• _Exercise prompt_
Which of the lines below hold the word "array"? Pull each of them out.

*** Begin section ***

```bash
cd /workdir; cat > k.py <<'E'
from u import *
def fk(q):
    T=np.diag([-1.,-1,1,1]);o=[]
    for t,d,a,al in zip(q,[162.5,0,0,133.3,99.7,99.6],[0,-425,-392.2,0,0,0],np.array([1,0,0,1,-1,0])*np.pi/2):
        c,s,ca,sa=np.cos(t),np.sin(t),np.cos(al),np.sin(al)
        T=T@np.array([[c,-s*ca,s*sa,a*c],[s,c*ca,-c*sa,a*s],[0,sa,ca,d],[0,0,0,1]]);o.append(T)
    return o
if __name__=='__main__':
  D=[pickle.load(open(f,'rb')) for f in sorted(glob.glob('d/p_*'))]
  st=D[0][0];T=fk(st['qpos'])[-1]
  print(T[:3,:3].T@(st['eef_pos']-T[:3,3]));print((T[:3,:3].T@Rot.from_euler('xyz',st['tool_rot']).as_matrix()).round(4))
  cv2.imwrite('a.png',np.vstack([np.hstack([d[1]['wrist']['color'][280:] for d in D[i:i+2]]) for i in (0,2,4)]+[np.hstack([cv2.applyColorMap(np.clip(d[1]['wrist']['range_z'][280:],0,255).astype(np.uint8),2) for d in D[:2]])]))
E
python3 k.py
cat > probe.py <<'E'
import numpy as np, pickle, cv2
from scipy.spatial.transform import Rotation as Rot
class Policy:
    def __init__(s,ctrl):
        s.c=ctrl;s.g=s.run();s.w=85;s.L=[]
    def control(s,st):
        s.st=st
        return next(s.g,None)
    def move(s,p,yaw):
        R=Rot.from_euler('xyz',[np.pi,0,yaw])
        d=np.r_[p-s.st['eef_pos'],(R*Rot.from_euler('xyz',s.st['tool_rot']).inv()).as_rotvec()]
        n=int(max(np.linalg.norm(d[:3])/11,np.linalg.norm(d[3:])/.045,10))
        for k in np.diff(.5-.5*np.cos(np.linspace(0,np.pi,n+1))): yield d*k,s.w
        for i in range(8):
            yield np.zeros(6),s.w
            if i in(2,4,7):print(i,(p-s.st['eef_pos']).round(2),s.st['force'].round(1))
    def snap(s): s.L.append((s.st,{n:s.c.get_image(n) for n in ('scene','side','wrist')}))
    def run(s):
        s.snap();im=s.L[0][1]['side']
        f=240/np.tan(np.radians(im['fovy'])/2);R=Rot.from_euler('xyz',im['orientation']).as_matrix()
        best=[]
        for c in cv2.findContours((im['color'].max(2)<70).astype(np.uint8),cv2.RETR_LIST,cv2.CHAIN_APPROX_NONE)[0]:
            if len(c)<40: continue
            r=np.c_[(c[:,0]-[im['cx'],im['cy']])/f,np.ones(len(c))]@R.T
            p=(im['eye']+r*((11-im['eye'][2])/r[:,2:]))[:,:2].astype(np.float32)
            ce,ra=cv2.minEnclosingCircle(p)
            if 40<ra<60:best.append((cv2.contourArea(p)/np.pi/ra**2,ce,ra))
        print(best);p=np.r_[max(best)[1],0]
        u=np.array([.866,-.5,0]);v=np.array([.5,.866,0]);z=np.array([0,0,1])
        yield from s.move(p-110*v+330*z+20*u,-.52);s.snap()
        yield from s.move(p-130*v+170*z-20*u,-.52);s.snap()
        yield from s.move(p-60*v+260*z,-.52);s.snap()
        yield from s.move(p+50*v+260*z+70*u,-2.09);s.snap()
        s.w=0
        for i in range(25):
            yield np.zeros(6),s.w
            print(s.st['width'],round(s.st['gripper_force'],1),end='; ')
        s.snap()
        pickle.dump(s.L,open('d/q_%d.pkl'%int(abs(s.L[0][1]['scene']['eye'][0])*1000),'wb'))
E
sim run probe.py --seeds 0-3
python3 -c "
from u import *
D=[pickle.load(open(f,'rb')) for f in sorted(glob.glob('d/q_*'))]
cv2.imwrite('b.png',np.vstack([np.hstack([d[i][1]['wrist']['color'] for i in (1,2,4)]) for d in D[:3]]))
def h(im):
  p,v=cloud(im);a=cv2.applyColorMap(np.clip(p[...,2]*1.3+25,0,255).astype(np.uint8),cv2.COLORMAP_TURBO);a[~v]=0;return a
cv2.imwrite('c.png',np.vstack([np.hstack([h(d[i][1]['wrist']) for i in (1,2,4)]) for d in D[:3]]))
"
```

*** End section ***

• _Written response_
    for t,d,a,al in zip(q,[162.5,0,0,133.3,99.7,99.6],[0,-425,-392.2,0,0,0],np.array([1,0,0,1,-1,0])*np.pi/2):
        T=T@np.array([[c,-s*ca,s*sa,a*c],[s,c*ca,-c*sa,a*s],[0,sa,ca,d],[0,0,0,1]]);o.append(T)
        u=np.array([.866,-.5,0]);v=np.array([.5,.866,0]);z=np.array([0,0,1])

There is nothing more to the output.